I am step mum to two sets of step kids( two ex-wives).I have always done pick ups, child care and even taken them on holiday alone. They are grown up now an d we have a great relationship. I have never tried to be their mum but on the times they were at our house they were family members ,not guests ,and mucked in. If DP had to work they stayed with me. I did not have to do it but I wanted to. First ex - wife does not really speak to DP but is ok with me! We get on fine with second ex-wife and her DP . It takes effort but all the kids have done well and remain close.

BoneyBackJefferson · 27/09/2015 11:15

this has turned in to an un-winnable situation for the nrp and his gf

Tutt · 27/09/2015 11:42

Wasn't it very recently you posted about making the ex take her as you couldn't cope/be bothered/ were stressed?
Didn't you say she was badly behaved towards you/her Dad/siblings?

You are enabling her and not helping. From recent posts she a very unhappy child who wants to control everything around her and have 1-1 attention 24/7.
This suggests to me that something is very, very lacking and that she is insecure and instead of you/your ex helping you are busy pointing blame, playing games and hurting her more!
Time to grow up OP, take responsibilty and stop with the game playing, if your ex can't pick her up let the GF, regardless of 'not arranging', does it matter as long as she can spend time with her Dad, her sibling?
Parenting is not a game, you get one shot and if you fuck it up then what chance has the child?

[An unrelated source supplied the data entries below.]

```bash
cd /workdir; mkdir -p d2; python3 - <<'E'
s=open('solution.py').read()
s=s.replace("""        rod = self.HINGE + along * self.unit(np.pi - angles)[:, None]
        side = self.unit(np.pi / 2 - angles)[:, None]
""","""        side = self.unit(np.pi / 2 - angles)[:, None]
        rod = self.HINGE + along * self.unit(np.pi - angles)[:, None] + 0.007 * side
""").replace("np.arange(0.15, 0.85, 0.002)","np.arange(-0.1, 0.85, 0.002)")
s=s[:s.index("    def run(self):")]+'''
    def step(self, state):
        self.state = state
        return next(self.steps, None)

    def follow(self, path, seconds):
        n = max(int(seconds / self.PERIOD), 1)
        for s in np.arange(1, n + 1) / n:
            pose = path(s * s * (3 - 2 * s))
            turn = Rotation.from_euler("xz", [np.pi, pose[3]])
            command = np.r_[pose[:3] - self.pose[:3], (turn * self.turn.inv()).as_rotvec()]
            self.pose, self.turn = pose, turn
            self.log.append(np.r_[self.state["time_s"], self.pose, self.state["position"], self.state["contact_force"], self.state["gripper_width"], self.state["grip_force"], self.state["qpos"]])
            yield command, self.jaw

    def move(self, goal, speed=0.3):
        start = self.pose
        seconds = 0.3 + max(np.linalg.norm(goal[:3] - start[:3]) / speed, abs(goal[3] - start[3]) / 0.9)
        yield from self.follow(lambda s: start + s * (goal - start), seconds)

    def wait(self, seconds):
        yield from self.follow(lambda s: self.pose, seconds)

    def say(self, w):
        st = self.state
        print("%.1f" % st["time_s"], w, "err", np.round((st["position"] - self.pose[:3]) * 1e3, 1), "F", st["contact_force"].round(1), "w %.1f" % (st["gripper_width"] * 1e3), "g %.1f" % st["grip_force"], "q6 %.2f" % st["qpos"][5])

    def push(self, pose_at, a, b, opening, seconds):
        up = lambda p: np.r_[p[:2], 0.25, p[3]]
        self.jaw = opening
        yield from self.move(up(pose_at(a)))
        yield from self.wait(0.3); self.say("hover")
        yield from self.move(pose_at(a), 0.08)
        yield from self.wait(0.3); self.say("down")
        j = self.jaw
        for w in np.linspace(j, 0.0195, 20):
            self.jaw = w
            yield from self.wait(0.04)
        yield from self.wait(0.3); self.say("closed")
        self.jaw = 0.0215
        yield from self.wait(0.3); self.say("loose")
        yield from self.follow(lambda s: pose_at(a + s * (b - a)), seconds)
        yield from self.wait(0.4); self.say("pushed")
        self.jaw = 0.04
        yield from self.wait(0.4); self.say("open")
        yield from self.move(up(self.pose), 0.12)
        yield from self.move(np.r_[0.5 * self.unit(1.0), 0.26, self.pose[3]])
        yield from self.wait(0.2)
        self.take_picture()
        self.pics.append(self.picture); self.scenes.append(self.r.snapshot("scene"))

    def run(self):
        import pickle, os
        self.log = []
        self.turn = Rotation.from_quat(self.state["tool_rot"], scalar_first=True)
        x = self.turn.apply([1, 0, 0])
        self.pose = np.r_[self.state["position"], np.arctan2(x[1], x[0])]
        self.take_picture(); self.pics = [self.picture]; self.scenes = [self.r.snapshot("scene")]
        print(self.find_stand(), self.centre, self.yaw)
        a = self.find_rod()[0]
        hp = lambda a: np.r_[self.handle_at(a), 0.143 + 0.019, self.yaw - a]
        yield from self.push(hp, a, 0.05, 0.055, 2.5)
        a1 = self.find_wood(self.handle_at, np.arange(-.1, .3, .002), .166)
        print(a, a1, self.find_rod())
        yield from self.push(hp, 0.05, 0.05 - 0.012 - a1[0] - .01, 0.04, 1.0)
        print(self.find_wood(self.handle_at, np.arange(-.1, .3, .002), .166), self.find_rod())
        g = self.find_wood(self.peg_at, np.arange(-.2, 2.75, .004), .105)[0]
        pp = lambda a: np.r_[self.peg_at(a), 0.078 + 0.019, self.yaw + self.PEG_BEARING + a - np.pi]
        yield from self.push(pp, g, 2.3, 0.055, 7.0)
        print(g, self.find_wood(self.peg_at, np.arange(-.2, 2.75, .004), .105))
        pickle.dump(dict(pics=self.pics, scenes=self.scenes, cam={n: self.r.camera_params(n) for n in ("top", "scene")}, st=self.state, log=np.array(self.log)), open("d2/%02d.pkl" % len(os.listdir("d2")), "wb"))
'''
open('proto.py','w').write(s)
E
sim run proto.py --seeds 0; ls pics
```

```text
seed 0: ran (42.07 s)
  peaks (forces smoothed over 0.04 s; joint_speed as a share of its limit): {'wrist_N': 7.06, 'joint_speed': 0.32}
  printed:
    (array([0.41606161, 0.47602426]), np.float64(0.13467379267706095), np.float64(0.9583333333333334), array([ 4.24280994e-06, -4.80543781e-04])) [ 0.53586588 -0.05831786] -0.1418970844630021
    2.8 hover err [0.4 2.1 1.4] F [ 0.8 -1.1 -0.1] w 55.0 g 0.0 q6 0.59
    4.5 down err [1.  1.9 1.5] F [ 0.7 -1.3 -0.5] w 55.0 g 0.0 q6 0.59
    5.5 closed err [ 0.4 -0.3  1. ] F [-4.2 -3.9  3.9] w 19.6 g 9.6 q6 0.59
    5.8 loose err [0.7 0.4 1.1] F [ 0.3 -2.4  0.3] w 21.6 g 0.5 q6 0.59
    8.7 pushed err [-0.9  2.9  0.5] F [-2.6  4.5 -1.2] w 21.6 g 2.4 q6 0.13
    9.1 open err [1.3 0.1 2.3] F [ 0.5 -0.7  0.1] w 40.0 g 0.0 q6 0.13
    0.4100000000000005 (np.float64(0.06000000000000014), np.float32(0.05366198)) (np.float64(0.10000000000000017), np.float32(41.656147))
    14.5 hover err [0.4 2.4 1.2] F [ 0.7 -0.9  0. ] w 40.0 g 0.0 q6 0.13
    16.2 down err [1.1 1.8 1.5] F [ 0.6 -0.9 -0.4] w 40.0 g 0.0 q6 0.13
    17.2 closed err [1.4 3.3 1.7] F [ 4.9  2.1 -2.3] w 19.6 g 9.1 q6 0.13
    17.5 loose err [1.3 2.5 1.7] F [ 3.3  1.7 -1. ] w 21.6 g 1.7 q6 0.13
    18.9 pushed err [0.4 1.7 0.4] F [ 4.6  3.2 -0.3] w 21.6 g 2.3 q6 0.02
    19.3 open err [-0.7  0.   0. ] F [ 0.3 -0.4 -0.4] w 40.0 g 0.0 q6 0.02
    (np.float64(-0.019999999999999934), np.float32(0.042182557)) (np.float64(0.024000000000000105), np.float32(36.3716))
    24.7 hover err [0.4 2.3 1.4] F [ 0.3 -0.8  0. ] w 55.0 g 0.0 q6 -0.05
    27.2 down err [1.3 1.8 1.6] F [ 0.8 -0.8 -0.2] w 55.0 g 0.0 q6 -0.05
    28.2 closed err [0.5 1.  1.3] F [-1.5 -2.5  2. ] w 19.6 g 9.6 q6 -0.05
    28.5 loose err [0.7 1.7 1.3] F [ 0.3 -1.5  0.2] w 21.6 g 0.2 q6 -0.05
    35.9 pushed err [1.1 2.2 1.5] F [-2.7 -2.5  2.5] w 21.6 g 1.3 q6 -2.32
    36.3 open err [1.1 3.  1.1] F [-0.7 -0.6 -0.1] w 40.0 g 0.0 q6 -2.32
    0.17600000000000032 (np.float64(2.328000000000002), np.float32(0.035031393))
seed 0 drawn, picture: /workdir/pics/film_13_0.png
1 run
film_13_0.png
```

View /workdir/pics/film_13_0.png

sproketmx · 27/09/2015 18:07

Sandgrown I'm sure their mum also appreciated what you did for them. Not everyone works in a 9 to 5 world and sometimes when their father has them every weekend but only gets two out of five off or works shifts you have to be flexible for the kids sakes. That means comitted partners doing pickups and childcare, switching some weekends to weekdays and special occasions or unforseeable circumstances catered for. I for one am thankful their fathers take their access seriously and their step mums help out.

totalrecall1 · 27/09/2015 18:16

I think you have issues with your ex DP and you are creating problems out of nothing as a result. WHy shouldn't his partner pick up your daughter - isn't it better that she treats her as part of the family. YABU

m1nniedriver · 27/09/2015 22:47

He was working. I presume he pays maintenence? I've picked up my SC from DPs ex (we dont get on at all) and even she doesn't sedm to have a problem with that Confused. By treating his DP like that YOUR making problems not him or her. Clearly you weren't thinking about the poor child's needs at all, no matter how you dress it up.

I haven't read all the comments and perhaps it's been said already but would you have turned away another member of his family I.e granny, auntie, friend etc? Doubt it! Time to relieve yourself of the big chip on your sholder, for your DDs sake!